Dear Heroes

▸ Column · The Age of the Aspects — a dragonflight brood-gathering beneath the spires of Wyrmrest Temple

ALEXSTRASZA replies.

Replied to by Alexstrasza, with a rebuttal from Deathwing.

The letter

Life-Binder — every turning of the year, my mate's mother, the brood-matron Bronwynne, gathers nineteen of us beneath the spires of Wyrmrest and decrees that we don matching molted-scale mantles for a "candid" remembrance-portrait that consumes half a day and an oath of silence. This season she has elevated it: hooded cloaks with embroidered tails and little antlered crests, theme declared "The Cozy Grove Brood," non-negotiable, pressed in advance, no mercy for my brother-in-law's splinted wing nor my cousin who sickens at the honey-mead they use as a prop. I am no hatchling — I am full-grown — and last week I was made to rehearse my "surprised but delighted" face before the whole flight. My mate says refusing would "shatter Bronwynne's heart and the whole wall of portraits above her stair," where a frame already waits with my name on the mat. How do I escape the antler-crest without being forever cropped from the brood?

Alexstrasza replies

Oh, little one. Half a day in an embroidered tail, and you have written to the Aspect of Life as though it were a siege at the gates of Wyrmrest. Come, sit. Let me tell you what I see, who have watched ten thousand winters gather and scatter.

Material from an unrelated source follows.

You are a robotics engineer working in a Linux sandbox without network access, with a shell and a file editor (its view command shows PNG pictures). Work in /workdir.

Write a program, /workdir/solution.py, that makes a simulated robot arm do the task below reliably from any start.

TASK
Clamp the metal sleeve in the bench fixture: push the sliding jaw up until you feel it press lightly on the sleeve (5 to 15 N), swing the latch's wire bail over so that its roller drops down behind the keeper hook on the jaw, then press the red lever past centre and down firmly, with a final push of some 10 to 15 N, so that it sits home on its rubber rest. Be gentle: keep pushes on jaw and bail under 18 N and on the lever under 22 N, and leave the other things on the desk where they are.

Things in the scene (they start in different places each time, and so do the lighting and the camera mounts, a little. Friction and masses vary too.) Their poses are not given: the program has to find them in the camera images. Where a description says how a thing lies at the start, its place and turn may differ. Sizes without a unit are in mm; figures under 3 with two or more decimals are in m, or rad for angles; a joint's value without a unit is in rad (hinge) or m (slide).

I had a clutch once. They were taken from me, and corrupted before my eyes, and I would give the whole long memory of my reign for one more foolish afternoon counting them in a single room, whole, complaining, ridiculous. That counting — that is what your Bronwynne is doing. She is a matriarch who has noticed, perhaps without saying it, that nineteen will not always be gatherable. The antlers are absurd, dear one. The wanting beneath them is the oldest love there is.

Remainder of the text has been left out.